In May 2006, The Weinstein Company acquired film rights to adapt Knight Rider from series creator Larson. He expressed his interest in the film adaptation as a potential franchise property. The following September, Hasselhoff invited actor Orlando Bloom to portray Knight's son in the film adaptation, but Bloom turned down the offer. In April 2007, Hasselhoff said, that the film was in development at Miramax, and that he would at least have a cameo in the film.

On June 26, 2013, Brad Copeland was writing a script for a Knight Rider film after beating out Travis Beacham, Alex Kurtzman and Roberto Orci.

On February 13, 2014, Schmoes Know reported that actors Chris Pratt and Danny McBride were in talks for roles and may use a sort of action-comedy hybrid in the same vein as 21 Jump Street.

In December 2015, a media report indicated that a new web series named Knight Rider Heroes was in the works and would include David Hasselhoff. This concept was never completed or released. The project is believed to be abandoned.

In August 2020, Deadline reported that Spyglass Media Group has teamed with Atomic Monster’s James Wan and Michael Clear to develop the film with Judson Scott serving as executive producer and TJ Fixman adapting the screenplay.

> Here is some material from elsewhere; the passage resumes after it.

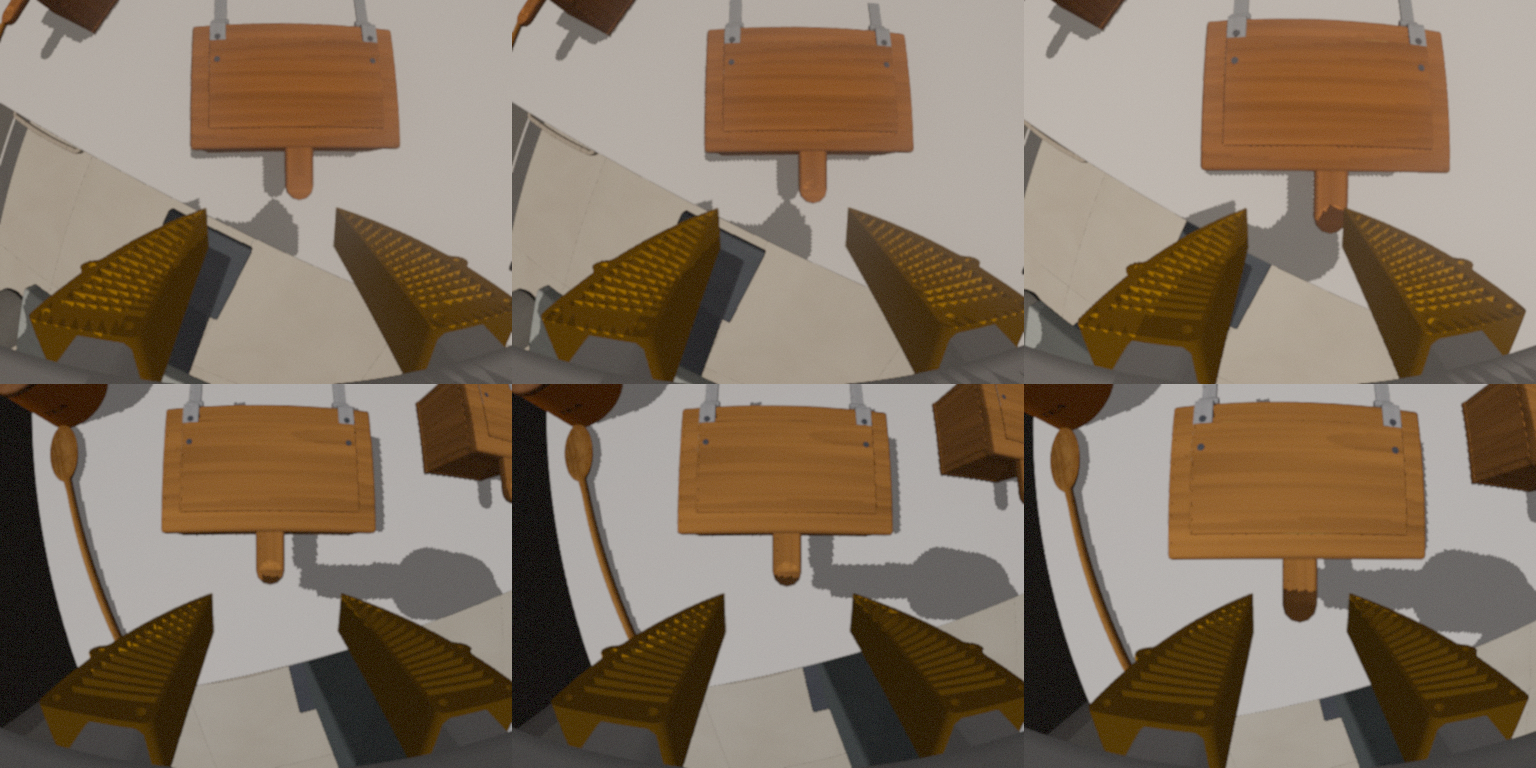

In August 2025, The Hollywood Reporter reported that Cobra Kai creators Jon Hurwitz, Hayden Schlossberg, and Josh Heald are in talks to write and produce a feature film at Universal Pictures, the former two aiming to direct. The film is additionally produced by 87North Productions and Spyglass Media Group and continues off a previous script penned by Kevin Burrows and Matt Mider.